Niemand kann vor sich selbst fliehen.

Niemand kann vor sich selbst fliehen. Keinem ist das noch gelungen, sein Ich zurückzulassen, wohin er auch geht: in ein Kloster oder in ein fernes Land. Er nimmt sich immer mit, und mit sich seine Vergangenheit und seine Probleme. Möglich ist nur: zu sich selbst in Distanz zu gehen. Da beide Ichs nicht nebeneinander existieren können, weil immer das eine über das andere Ich herrschen möchte, wird man sich für das eine oder andere Ich entscheiden müssen: für ein Traumbild oder sein wahres Ich; für das Ich, das mehr will und strebt oder für das andere Ich, das Mühen scheut und die Entfaltung verhindert. 

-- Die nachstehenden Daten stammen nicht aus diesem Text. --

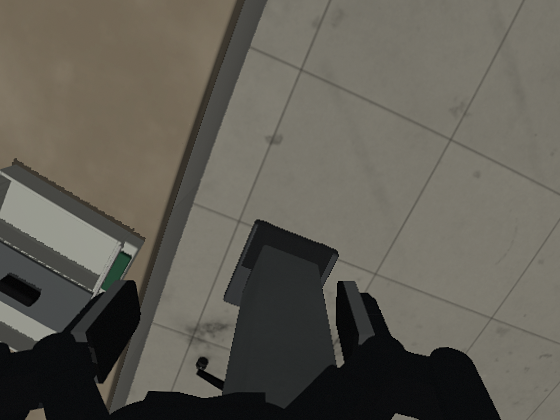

Unerklärlich bleibt, weshalb sich mancher - aller Vernunft zum Trotz - in den Kopf gesetzt hat, wie ein anderer zu sein, statt sich über seine Individualität zu freuen. Der Mensch mag in milliardenfachen Exemplaren existieren und einem anderen Menschen noch so frappierend und zum Verwechseln ähnlich sein, sicher ist: Es gab nie einen und wird nie einen Menschen geben, der so ist, wie schon einmal ein anderer war. Jeder, der in diese Welt eintritt, bringt ein Erbgut mit, das nur ihm mitgegeben wurde. Jeder muss begreifen, dass es darum geht, dass er sich zu einer unverwechselbaren, nicht austauschbaren, einmaligen Persönlichkeit macht.